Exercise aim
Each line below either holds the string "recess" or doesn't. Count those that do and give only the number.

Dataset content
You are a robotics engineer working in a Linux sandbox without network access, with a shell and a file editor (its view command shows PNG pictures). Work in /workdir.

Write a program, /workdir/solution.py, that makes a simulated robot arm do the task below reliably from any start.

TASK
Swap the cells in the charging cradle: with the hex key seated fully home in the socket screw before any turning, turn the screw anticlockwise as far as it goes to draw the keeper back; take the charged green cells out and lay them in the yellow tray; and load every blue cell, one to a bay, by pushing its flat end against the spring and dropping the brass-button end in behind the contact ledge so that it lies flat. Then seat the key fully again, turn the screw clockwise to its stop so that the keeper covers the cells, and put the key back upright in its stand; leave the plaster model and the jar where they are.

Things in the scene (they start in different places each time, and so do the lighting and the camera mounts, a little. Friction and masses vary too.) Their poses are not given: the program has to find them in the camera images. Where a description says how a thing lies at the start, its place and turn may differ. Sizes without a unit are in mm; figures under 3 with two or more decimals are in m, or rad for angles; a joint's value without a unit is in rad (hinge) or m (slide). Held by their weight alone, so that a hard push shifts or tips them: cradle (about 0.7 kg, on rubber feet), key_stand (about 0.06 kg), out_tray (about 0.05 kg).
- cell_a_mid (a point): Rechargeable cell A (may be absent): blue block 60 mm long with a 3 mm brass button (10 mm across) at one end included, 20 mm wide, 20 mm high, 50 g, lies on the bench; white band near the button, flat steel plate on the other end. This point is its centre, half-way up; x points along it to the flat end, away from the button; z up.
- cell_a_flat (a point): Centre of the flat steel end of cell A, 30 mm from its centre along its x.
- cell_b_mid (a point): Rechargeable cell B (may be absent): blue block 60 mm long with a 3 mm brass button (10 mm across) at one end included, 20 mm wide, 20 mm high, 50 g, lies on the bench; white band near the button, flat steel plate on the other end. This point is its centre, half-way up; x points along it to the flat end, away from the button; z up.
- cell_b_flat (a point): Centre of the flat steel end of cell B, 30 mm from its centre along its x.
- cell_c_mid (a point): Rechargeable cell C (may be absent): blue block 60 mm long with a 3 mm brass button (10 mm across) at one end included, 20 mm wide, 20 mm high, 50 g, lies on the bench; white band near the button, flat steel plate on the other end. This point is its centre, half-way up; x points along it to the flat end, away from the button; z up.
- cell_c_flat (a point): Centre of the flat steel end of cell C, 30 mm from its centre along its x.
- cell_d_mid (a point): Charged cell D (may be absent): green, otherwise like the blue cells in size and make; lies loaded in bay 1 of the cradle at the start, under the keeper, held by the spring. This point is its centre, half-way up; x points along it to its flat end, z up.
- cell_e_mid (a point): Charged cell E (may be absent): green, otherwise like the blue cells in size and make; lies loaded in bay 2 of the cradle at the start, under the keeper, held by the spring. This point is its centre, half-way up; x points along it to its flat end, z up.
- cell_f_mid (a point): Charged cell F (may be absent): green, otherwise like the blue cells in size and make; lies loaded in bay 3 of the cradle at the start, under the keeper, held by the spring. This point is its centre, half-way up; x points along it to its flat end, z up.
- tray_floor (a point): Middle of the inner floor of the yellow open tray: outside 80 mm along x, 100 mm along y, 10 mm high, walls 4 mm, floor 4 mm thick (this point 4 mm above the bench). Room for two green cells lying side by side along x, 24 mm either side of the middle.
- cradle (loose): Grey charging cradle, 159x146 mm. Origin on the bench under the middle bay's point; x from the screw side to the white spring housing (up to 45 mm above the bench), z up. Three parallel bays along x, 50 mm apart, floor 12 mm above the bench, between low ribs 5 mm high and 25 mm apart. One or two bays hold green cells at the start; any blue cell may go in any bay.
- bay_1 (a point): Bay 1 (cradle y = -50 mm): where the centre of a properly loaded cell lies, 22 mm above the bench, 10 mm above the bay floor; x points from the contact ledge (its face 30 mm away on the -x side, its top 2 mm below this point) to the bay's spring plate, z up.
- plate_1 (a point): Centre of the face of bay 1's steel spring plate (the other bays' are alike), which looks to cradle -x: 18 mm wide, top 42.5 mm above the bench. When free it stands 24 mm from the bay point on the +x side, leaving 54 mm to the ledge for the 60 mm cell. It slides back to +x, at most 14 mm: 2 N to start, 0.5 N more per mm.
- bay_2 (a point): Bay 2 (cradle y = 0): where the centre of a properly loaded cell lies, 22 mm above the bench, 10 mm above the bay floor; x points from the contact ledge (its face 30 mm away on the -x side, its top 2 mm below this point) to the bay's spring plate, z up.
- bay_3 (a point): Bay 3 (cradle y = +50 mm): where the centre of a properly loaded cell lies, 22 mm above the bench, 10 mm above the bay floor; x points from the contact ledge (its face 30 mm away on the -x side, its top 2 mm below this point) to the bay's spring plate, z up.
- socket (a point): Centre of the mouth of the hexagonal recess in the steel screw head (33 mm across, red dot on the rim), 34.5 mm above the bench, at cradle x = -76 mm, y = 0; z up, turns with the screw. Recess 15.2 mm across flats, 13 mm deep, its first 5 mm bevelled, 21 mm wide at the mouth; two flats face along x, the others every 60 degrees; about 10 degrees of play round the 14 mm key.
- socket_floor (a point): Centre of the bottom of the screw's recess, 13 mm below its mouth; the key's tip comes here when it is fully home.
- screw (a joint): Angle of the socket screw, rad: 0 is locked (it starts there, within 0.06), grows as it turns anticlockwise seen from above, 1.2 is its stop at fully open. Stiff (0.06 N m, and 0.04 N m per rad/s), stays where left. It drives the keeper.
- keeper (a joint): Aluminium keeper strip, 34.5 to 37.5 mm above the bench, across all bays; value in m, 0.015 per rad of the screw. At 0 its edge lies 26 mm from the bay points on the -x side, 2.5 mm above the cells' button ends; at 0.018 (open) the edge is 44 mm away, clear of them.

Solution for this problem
2